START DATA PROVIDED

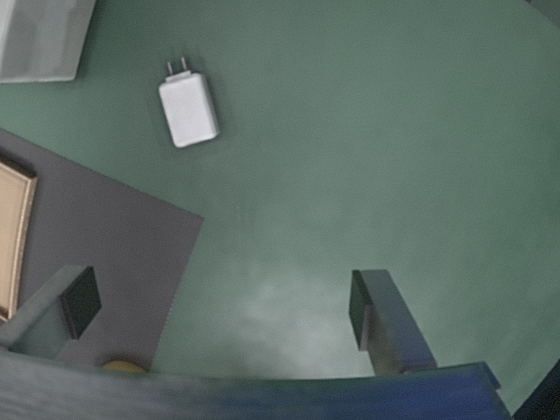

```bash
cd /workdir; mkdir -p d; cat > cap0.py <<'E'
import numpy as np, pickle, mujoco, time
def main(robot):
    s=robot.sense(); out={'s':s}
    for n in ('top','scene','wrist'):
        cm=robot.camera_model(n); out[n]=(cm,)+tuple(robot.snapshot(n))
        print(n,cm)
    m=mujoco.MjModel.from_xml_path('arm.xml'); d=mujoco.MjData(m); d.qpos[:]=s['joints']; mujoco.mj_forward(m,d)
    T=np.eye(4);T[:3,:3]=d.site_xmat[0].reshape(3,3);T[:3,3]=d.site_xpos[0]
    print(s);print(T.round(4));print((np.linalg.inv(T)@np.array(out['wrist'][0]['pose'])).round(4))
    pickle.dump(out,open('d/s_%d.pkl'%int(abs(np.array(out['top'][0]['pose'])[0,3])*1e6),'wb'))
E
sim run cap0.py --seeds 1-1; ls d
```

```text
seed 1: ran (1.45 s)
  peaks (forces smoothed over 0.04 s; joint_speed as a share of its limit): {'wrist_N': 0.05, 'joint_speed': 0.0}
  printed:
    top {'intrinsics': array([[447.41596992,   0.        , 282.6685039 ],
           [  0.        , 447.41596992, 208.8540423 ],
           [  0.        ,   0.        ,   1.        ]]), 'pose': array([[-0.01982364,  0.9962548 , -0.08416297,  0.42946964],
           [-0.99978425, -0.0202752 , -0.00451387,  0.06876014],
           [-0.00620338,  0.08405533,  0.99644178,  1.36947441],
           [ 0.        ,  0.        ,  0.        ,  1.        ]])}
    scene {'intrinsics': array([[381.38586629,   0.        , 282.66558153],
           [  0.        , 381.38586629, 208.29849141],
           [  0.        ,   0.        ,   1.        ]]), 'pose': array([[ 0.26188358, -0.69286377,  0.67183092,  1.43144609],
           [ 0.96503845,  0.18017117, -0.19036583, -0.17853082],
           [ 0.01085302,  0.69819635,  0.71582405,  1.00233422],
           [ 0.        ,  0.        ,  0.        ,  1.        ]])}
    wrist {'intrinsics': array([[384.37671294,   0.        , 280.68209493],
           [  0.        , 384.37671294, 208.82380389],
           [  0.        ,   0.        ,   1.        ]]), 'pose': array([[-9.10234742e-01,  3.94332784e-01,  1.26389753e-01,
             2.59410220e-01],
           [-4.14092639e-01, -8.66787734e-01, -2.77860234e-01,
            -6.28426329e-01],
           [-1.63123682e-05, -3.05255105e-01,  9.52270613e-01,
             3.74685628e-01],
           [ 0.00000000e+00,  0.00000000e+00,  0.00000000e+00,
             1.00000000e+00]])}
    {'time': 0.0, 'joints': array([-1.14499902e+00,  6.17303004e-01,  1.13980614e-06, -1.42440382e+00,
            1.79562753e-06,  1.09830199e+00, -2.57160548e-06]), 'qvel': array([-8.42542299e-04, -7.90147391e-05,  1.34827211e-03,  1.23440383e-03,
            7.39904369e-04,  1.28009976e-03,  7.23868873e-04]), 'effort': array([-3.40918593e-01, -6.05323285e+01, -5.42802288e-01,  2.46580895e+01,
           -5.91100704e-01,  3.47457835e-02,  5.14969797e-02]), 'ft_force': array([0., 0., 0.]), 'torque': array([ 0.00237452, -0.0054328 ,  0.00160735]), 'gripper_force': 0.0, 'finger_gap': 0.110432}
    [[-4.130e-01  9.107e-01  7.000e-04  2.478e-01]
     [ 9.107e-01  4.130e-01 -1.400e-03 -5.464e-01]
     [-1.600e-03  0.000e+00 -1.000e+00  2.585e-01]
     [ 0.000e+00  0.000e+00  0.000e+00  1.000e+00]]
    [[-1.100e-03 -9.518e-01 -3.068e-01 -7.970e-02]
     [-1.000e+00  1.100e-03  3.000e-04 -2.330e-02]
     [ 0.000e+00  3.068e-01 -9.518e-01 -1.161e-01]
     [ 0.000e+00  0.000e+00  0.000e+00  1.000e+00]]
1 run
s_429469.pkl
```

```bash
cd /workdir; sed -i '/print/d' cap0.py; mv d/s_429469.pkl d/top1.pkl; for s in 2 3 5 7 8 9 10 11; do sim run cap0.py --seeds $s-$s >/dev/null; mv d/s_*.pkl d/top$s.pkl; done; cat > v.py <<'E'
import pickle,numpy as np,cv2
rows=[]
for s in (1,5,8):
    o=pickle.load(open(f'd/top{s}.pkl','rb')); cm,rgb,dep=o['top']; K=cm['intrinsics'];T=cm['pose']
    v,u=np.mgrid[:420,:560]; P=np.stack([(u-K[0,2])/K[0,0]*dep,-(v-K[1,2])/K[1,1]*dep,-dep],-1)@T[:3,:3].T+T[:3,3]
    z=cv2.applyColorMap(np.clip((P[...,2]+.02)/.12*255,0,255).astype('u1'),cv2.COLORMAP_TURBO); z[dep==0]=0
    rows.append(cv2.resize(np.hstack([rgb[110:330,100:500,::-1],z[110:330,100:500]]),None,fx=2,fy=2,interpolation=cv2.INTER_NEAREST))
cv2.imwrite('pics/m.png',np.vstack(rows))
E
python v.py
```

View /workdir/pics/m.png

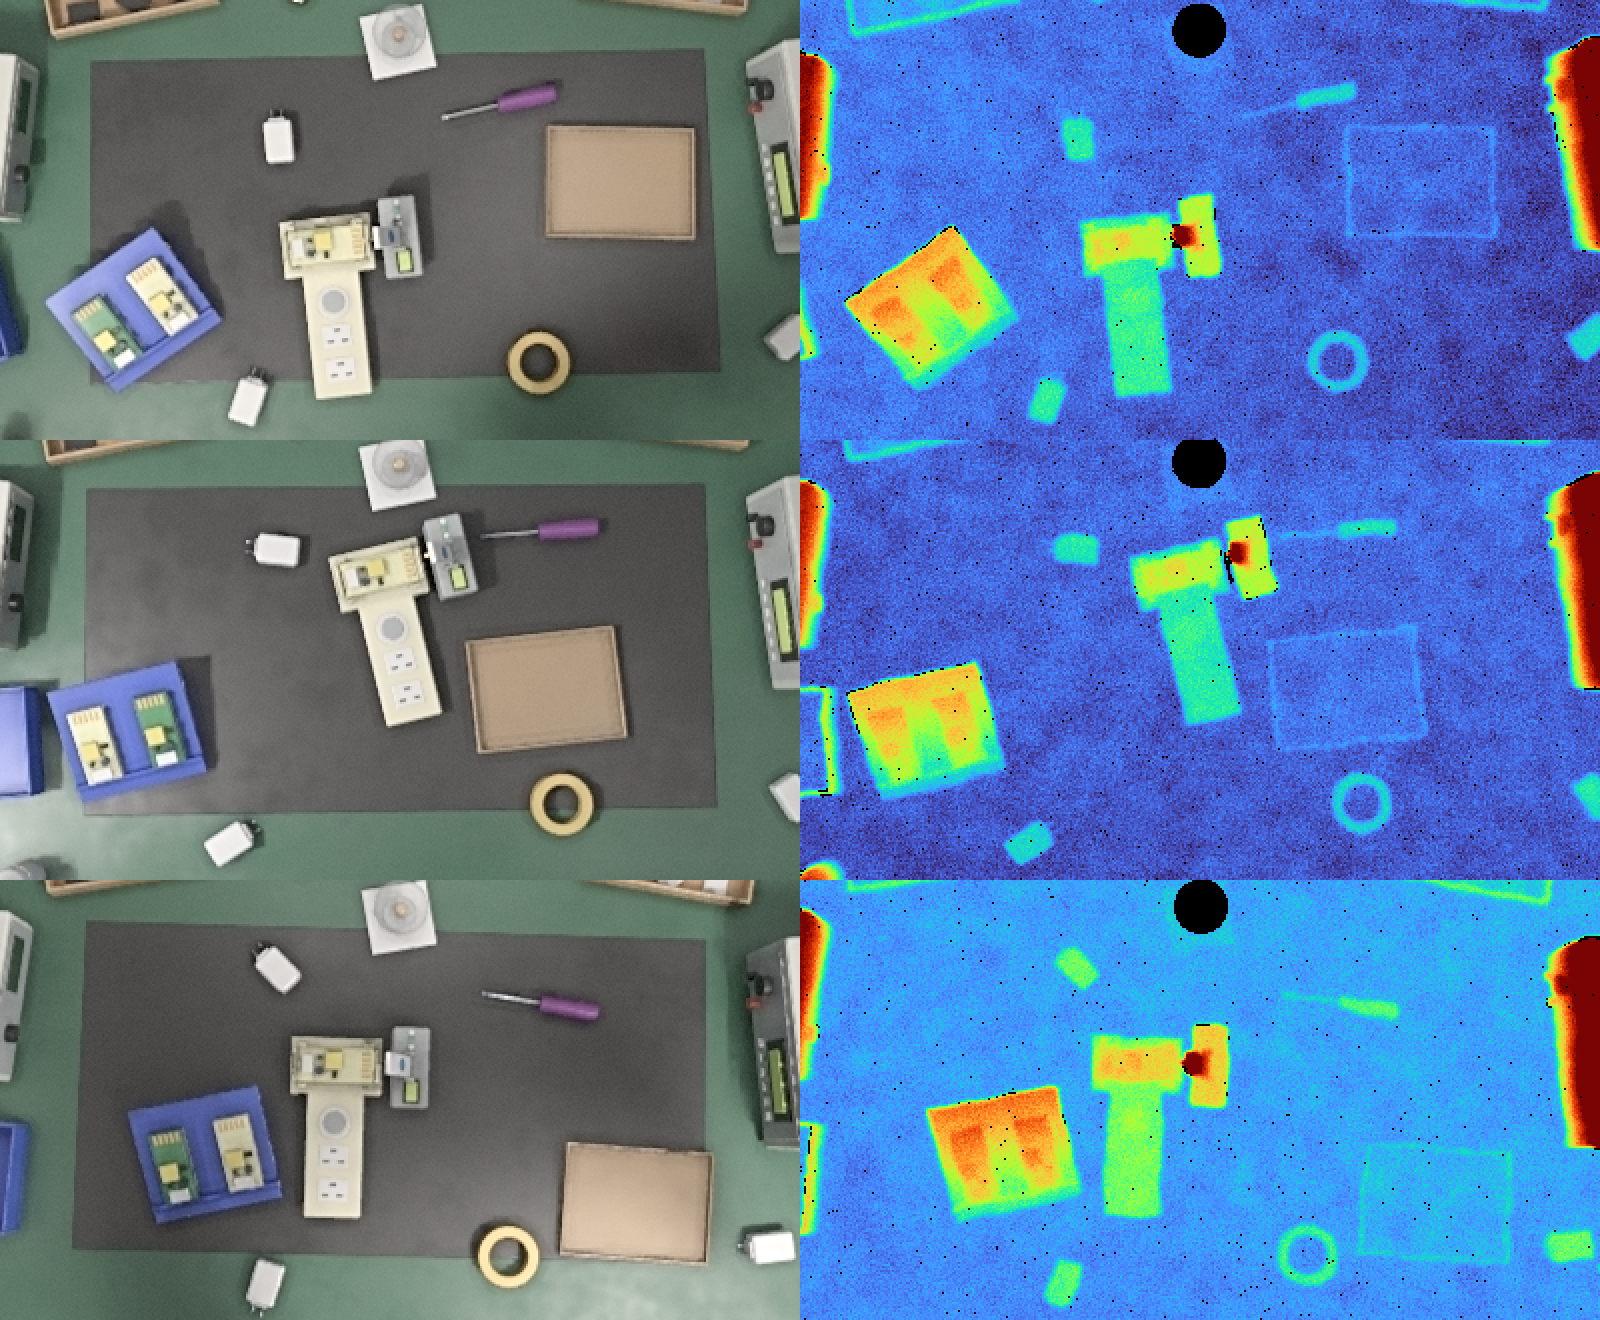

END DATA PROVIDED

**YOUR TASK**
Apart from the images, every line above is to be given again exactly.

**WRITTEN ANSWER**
```bash
cd /workdir; mkdir -p d; cat > cap0.py <<'E'
import numpy as np, pickle, mujoco, time
def main(robot):
    s=robot.sense(); out={'s':s}
    for n in ('top','scene','wrist'):
        cm=robot.camera_model(n); out[n]=(cm,)+tuple(robot.snapshot(n))
        print(n,cm)
    m=mujoco.MjModel.from_xml_path('arm.xml'); d=mujoco.MjData(m); d.qpos[:]=s['joints']; mujoco.mj_forward(m,d)
    T=np.eye(4);T[:3,:3]=d.site_xmat[0].reshape(3,3);T[:3,3]=d.site_xpos[0]
    print(s);print(T.round(4));print((np.linalg.inv(T)@np.array(out['wrist'][0]['pose'])).round(4))
    pickle.dump(out,open('d/s_%d.pkl'%int(abs(np.array(out['top'][0]['pose'])[0,3])*1e6),'wb'))
E
sim run cap0.py --seeds 1-1; ls d
```

```text
seed 1: ran (1.45 s)
  peaks (forces smoothed over 0.04 s; joint_speed as a share of its limit): {'wrist_N': 0.05, 'joint_speed': 0.0}
  printed:
    top {'intrinsics': array([[447.41596992,   0.        , 282.6685039 ],
           [  0.        , 447.41596992, 208.8540423 ],
           [  0.        ,   0.        ,   1.        ]]), 'pose': array([[-0.01982364,  0.9962548 , -0.08416297,  0.42946964],
           [-0.99978425, -0.0202752 , -0.00451387,  0.06876014],
           [-0.00620338,  0.08405533,  0.99644178,  1.36947441],
           [ 0.        ,  0.        ,  0.        ,  1.        ]])}
    scene {'intrinsics': array([[381.38586629,   0.        , 282.66558153],
           [  0.        , 381.38586629, 208.29849141],
           [  0.        ,   0.        ,   1.        ]]), 'pose': array([[ 0.26188358, -0.69286377,  0.67183092,  1.43144609],
           [ 0.96503845,  0.18017117, -0.19036583, -0.17853082],
           [ 0.01085302,  0.69819635,  0.71582405,  1.00233422],
           [ 0.        ,  0.        ,  0.        ,  1.        ]])}
    wrist {'intrinsics': array([[384.37671294,   0.        , 280.68209493],
           [  0.        , 384.37671294, 208.82380389],
           [  0.        ,   0.        ,   1.        ]]), 'pose': array([[-9.10234742e-01,  3.94332784e-01,  1.26389753e-01,
             2.59410220e-01],
           [-4.14092639e-01, -8.66787734e-01, -2.77860234e-01,
            -6.28426329e-01],
           [-1.63123682e-05, -3.05255105e-01,  9.52270613e-01,
             3.74685628e-01],
           [ 0.00000000e+00,  0.00000000e+00,  0.00000000e+00,
             1.00000000e+00]])}
    {'time': 0.0, 'joints': array([-1.14499902e+00,  6.17303004e-01,  1.13980614e-06, -1.42440382e+00,
            1.79562753e-06,  1.09830199e+00, -2.57160548e-06]), 'qvel': array([-8.42542299e-04, -7.90147391e-05,  1.34827211e-03,  1.23440383e-03,
            7.39904369e-04,  1.28009976e-03,  7.23868873e-04]), 'effort': array([-3.40918593e-01, -6.05323285e+01, -5.42802288e-01,  2.46580895e+01,
           -5.91100704e-01,  3.47457835e-02,  5.14969797e-02]), 'ft_force': array([0., 0., 0.]), 'torque': array([ 0.00237452, -0.0054328 ,  0.00160735]), 'gripper_force': 0.0, 'finger_gap': 0.110432}
    [[-4.130e-01  9.107e-01  7.000e-04  2.478e-01]
     [ 9.107e-01  4.130e-01 -1.400e-03 -5.464e-01]
     [-1.600e-03  0.000e+00 -1.000e+00  2.585e-01]
     [ 0.000e+00  0.000e+00  0.000e+00  1.000e+00]]
    [[-1.100e-03 -9.518e-01 -3.068e-01 -7.970e-02]
     [-1.000e+00  1.100e-03  3.000e-04 -2.330e-02]
     [ 0.000e+00  3.068e-01 -9.518e-01 -1.161e-01]
     [ 0.000e+00  0.000e+00  0.000e+00  1.000e+00]]
1 run
s_429469.pkl
```

```bash
cd /workdir; sed -i '/print/d' cap0.py; mv d/s_429469.pkl d/top1.pkl; for s in 2 3 5 7 8 9 10 11; do sim run cap0.py --seeds $s-$s >/dev/null; mv d/s_*.pkl d/top$s.pkl; done; cat > v.py <<'E'
import pickle,numpy as np,cv2
rows=[]
for s in (1,5,8):
    o=pickle.load(open(f'd/top{s}.pkl','rb')); cm,rgb,dep=o['top']; K=cm['intrinsics'];T=cm['pose']
    v,u=np.mgrid[:420,:560]; P=np.stack([(u-K[0,2])/K[0,0]*dep,-(v-K[1,2])/K[1,1]*dep,-dep],-1)@T[:3,:3].T+T[:3,3]
    z=cv2.applyColorMap(np.clip((P[...,2]+.02)/.12*255,0,255).astype('u1'),cv2.COLORMAP_TURBO); z[dep==0]=0
    rows.append(cv2.resize(np.hstack([rgb[110:330,100:500,::-1],z[110:330,100:500]]),None,fx=2,fy=2,interpolation=cv2.INTER_NEAREST))
cv2.imwrite('pics/m.png',np.vstack(rows))
E
python v.py
```

View /workdir/pics/m.png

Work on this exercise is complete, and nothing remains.